無我夢中だったのはこちらも同じだ。矢の雨を目の前にして、気付けば囮になるべく愛竜を駆り立てていた。

「――もう、あの時のような子供ではない。お前に守って貰わずとも、自分の身ぐらい自分で守る。だから、その……お前も、自分の身を大事にしろ。私の為に死のうとすることは許さんからな」

闇の中から伸ばされた手が、シャーロックの頬に触れた。熱を帯びた身体には心地よい体温だったが、彼女の手は酷く冷えていた。

「ユーリとモネが見張っている、心配しないで寝ていろ。
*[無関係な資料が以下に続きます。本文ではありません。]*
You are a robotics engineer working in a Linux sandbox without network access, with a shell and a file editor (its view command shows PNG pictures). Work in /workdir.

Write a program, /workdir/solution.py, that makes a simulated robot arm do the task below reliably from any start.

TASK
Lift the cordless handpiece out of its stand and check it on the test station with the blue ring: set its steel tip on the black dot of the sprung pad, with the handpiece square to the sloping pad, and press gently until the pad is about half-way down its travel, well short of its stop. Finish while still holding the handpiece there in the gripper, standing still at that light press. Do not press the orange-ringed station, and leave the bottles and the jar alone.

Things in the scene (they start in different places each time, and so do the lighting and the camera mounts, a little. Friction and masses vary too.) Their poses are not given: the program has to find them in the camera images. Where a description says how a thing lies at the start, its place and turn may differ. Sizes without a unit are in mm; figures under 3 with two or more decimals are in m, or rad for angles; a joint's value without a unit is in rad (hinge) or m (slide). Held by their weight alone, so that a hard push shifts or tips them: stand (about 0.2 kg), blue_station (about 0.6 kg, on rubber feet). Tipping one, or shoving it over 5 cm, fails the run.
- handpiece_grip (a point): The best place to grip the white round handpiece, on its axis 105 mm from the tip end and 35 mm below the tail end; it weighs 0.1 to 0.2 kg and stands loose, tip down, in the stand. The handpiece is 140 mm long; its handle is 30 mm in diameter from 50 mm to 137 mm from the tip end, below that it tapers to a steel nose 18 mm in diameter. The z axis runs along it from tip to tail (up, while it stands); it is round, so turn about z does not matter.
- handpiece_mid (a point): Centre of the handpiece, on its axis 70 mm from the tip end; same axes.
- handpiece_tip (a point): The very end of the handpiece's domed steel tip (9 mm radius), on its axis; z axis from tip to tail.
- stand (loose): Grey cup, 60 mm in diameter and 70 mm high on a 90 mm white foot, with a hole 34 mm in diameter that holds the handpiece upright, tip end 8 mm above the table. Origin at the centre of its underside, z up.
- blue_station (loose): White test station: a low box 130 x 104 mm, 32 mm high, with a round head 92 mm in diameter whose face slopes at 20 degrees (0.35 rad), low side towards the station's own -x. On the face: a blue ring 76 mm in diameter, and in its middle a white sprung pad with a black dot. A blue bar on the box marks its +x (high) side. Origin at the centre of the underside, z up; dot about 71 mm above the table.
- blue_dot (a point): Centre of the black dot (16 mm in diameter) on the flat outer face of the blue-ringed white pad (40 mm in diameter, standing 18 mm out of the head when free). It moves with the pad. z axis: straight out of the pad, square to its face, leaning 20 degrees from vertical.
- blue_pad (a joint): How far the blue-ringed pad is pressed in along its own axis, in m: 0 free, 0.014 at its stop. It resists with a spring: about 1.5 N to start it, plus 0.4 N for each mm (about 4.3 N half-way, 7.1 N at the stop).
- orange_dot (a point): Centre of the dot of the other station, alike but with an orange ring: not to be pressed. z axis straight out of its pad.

お前には早く治って貰わなければ困る」

彼女の激しさは、優しさと表裏一体であることを自分は知っている。故に時折怖くなる。彼女はその激しさのままに、いつか自分の前から消えてしまうのではないか、と。炎を上げて美しく星が燃え尽きるように。

「ユーディト様」

「なんだ」

「……歌を……先程の歌の続きを……聞かせていただけませんか」

吐息のような声だったが、彼女の耳には届いたようだ。ユーディトは返事の代わりに、小さな声で歌い始めた。故郷を懐かしむ、祈りと願いの歌――在るべき場所を二度も失った身には、その歌はあまりにも残酷で、美しく、優しかった。

 

 

 

 

 

何故歌を口ずさんだのだろう。シャルルの影響だろうか。

……まぁ、そんなことはどうだっていい。シャーロックは先程よりは穏やかな寝息を立てて寝入ってくれたのだから。

胸が痛い。彼を傷付けられたことが苦しい。悔しい。哀しい。まるで己の身が傷付いたように。優しい黄金の眼差しが、今は痛みに侵されて不安定に揺らぐのを見て、酷く不安になる。

「……おやすみ」

もう一度だけ頬に触れる。暖かい。生きている。もう少し触れていたい。でも、これ以上続けたらまた起こしてしまうだろう。すぐに温もりが消え失せて、冷えていく掌を一度強く握り締めると、ユーディトは膝に顔を埋めた。